Grief and Loss
Grief and Loss
Disclaimer: This page is meant to teach about grief and the grieving process. There may be content on this page that feels triggering to those of you who may be deep in your grief. However, here will you see that grief is normal and it is okay for you to move through the process at your own pace. If you'd like to talk about grief more, please fill out a Student Services Referral.
Grief is the natural reaction to loss or anticipating a loss. It is a mix of feelings and emotions like anger, denial, blame, sadness, frustration, fear, or anxiety. Grief is both a universal and a personal experience. Individual experiences of grief vary and are influenced by the nature of the loss. Some examples of loss include the death of a loved one, the ending of an important relationship, job loss, loss through theft or the loss of independence through disability.
There is never a time where grief is easy but it can be especially hard for teens. There can be a lot of conflicting feelings with grief. There is the need to feel independent, not talk about feelings, or the need to be strong for the people you love. These feelings can be overwhelming so remember you are not alone.
People May show grief in several ways:
Physical reactions: These might be things like changes in appetite or sleep, an upset stomach, tight chest, crying, tense muscles, trouble relaxing, low energy, restlessness, or trouble concentrating.
Frequent thoughts: These may be happy memories of the person who died, worries or regrets, or thoughts of what life will be like without the person.
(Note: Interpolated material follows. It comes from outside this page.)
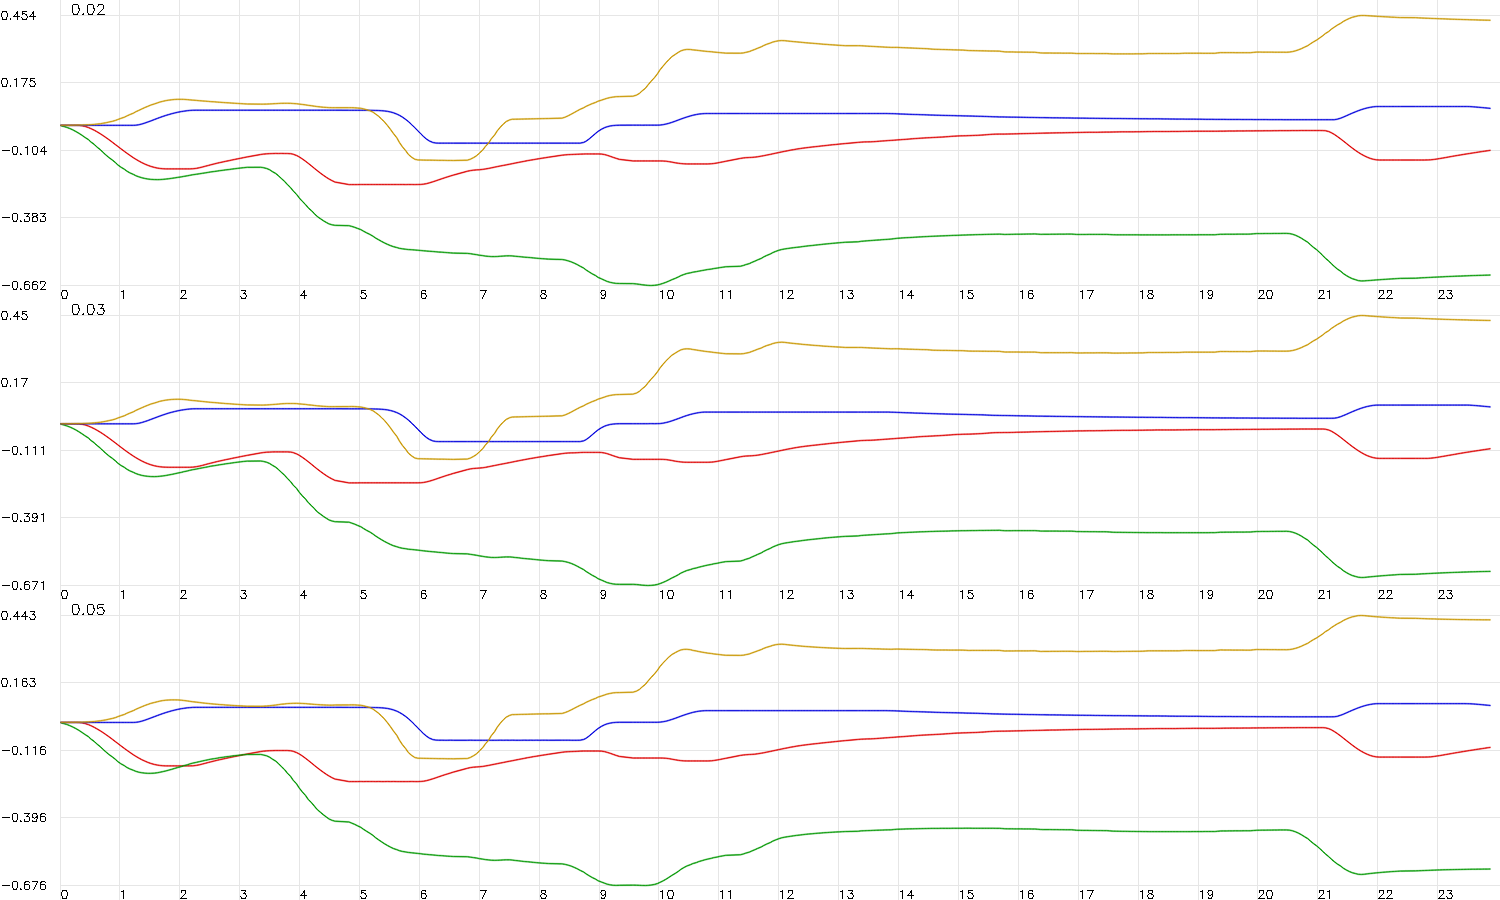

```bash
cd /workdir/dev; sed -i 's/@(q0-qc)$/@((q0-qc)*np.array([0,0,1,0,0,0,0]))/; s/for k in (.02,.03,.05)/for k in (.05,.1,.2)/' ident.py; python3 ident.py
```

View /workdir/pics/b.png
Strong emotions: For example, sadness, anger, guilt, despair, relief, love, or hope.
Spiritual reactions: This might mean finding strength in faith, questioning religious beliefs, or discovering spiritual meaning and connections.
When people have these reactions and emotions, we say they're grieving.
The Grief Process
Grief is a reaction to loss, but it's also the name we give to the process of coping with the loss of someone who has died.
Grief is a healthy process of feeling comforted, coming to terms with a loss, and finding ways to adapt.
Getting over grief doesn't mean forgetting about a person who has died. Healthy grief is about finding ways to remember loved ones and adjust to what life will now be like. It is learning to live a healthy life while you still continue to miss that person every single day.
People often experience grief reactions in "waves" that come and go. Often, grief is most intense soon after someone has died. But some people don't feel their grief right away. They may feel numbness, shock, or disbelief. It can take time for the reality to sink in that the person is gone.
The 5 Stages of Grief
Denial is the first of the five stages of grief™️. It helps us to survive the loss. In this stage, the world becomes meaningless and overwhelming. Life makes no sense. We are in a state of shock and denial. We go numb. We wonder how we can go on, if we can go on, why we should go on. We try to find a way to simply get through each day. Denial and shock help us to cope and make survival possible. Denial helps us to pace our feelings of grief. There is a grace in denial. It is nature’s way of letting in only as much as we can handle. As you accept the reality of the loss and start to ask yourself questions, you are unknowingly beginning the healing process. You are becoming stronger, and the denial is beginning to fade. But as you proceed, all the feelings you were denying begin to surface.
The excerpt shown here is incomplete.